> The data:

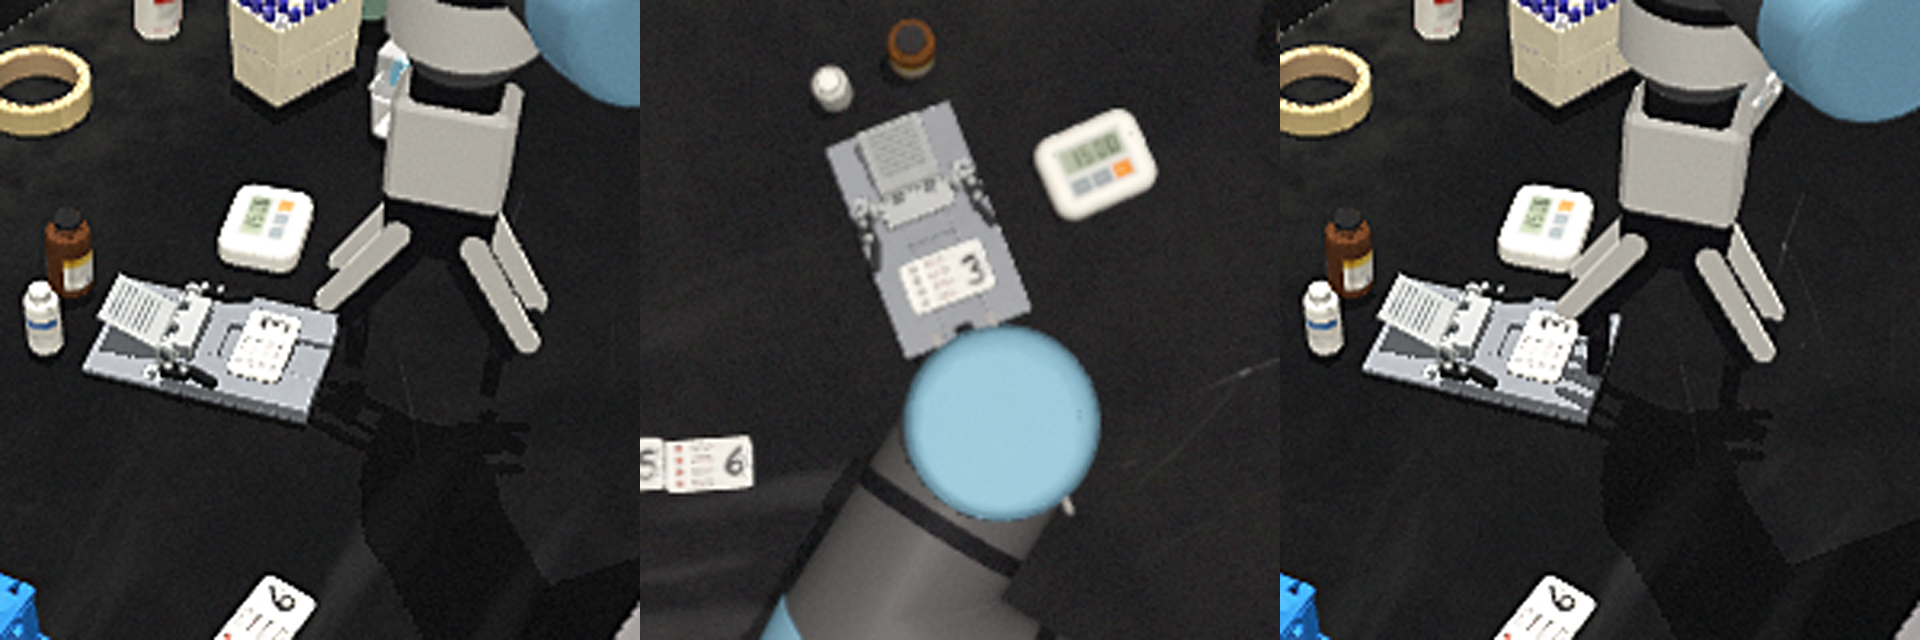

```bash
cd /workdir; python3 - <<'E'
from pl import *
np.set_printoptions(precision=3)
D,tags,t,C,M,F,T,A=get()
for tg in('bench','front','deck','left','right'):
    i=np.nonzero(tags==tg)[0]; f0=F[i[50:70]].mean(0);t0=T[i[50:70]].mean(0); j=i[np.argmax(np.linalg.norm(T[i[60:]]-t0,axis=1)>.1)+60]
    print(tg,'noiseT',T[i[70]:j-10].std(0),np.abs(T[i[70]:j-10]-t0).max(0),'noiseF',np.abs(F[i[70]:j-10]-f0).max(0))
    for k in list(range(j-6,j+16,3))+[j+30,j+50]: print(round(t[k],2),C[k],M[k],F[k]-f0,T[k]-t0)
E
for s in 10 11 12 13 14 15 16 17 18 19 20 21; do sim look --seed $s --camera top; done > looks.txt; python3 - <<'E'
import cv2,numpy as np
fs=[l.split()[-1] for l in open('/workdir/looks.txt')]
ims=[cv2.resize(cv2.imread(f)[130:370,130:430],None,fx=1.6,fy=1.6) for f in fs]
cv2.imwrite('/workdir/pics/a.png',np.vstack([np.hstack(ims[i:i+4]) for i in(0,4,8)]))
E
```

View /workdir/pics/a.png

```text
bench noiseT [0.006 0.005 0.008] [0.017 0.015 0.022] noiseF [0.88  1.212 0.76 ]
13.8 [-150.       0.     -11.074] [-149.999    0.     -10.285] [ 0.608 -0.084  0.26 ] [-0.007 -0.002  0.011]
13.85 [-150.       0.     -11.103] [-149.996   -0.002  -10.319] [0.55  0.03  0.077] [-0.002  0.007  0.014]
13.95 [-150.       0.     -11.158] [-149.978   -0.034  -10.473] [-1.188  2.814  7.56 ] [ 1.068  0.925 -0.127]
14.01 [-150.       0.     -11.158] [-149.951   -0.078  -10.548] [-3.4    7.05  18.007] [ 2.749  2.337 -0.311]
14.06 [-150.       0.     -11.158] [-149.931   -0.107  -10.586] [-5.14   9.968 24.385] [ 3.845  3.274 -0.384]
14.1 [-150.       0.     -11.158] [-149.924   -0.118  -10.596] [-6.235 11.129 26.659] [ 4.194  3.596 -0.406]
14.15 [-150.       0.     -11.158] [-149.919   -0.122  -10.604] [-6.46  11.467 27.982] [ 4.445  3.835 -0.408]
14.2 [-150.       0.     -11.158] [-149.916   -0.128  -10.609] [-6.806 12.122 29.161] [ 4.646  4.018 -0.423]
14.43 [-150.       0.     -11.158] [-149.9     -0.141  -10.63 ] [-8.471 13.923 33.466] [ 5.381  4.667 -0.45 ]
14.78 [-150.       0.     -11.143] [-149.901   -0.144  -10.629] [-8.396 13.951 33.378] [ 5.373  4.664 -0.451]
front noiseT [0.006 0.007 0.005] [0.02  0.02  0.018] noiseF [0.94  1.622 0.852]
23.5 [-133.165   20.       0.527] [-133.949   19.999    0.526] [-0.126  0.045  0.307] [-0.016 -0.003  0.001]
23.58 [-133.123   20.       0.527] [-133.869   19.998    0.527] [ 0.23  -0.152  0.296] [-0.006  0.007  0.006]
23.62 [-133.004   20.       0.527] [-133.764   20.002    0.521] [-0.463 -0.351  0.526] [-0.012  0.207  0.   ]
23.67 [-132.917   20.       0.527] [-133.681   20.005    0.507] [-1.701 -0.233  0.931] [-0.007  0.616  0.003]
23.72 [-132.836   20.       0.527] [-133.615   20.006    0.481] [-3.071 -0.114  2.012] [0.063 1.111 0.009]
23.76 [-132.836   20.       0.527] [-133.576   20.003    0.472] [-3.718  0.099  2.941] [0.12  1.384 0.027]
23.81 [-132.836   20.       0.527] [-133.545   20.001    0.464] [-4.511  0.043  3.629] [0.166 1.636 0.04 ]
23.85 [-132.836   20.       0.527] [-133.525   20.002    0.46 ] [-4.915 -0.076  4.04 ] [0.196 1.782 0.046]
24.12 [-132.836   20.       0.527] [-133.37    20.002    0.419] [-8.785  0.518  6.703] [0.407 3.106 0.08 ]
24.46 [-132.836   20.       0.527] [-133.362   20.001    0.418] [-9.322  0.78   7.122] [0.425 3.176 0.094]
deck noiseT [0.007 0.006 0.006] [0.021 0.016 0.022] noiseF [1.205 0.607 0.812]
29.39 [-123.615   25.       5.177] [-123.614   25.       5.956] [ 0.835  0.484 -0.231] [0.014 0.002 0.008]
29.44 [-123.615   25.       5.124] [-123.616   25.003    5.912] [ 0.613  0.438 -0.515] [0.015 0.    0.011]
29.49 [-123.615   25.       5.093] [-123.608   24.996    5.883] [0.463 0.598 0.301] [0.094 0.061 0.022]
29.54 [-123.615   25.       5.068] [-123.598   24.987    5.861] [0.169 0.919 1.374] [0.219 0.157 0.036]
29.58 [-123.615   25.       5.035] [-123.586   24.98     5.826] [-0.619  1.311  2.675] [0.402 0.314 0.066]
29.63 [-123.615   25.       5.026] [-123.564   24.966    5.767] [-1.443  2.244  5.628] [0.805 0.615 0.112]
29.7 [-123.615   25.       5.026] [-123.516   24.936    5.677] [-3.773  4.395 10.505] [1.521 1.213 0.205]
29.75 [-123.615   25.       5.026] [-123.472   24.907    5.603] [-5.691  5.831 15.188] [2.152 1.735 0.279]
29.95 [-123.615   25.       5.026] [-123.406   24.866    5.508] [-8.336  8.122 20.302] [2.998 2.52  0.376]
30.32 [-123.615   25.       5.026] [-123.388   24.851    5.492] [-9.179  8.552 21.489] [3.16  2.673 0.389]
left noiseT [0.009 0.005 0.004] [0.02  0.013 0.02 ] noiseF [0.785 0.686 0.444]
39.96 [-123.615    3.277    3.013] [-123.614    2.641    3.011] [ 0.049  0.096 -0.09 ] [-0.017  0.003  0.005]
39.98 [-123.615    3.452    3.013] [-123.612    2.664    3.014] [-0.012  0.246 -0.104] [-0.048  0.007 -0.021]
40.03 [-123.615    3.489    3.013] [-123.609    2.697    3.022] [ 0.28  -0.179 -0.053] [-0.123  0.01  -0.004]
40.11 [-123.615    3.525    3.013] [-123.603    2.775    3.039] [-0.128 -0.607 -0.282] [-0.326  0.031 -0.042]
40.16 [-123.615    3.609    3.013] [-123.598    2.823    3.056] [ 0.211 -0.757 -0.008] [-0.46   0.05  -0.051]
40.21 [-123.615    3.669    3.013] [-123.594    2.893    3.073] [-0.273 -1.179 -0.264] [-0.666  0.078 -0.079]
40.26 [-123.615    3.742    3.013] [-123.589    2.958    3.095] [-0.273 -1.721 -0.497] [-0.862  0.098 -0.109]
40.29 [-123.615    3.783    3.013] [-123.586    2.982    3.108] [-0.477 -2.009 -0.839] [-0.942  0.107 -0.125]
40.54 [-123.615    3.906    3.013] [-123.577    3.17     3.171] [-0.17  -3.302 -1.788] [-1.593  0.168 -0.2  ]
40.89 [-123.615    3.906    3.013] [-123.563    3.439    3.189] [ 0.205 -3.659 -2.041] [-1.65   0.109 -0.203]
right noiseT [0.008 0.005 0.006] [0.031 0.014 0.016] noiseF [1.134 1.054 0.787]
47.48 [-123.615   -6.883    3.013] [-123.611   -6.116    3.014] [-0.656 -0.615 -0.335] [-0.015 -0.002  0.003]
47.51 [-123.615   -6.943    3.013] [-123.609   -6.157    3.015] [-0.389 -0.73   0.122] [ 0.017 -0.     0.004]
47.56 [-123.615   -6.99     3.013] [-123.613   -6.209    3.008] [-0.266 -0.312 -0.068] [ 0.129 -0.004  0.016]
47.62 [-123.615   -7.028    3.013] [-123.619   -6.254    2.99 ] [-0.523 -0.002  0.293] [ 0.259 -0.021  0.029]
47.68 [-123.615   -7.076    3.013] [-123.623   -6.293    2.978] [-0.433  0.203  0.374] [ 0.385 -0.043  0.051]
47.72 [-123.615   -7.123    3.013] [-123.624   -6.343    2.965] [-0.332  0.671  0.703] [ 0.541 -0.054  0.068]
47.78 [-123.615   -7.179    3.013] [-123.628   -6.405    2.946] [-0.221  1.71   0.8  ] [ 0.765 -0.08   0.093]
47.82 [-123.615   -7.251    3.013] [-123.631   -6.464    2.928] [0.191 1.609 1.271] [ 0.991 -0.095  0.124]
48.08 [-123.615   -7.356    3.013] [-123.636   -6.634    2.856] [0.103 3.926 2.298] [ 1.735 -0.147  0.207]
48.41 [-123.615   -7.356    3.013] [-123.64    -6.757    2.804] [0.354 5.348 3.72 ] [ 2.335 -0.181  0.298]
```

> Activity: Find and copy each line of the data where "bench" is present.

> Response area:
for tg in('bench','front','deck','left','right'):
bench noiseT [0.006 0.005 0.008] [0.017 0.015 0.022] noiseF [0.88  1.212 0.76 ]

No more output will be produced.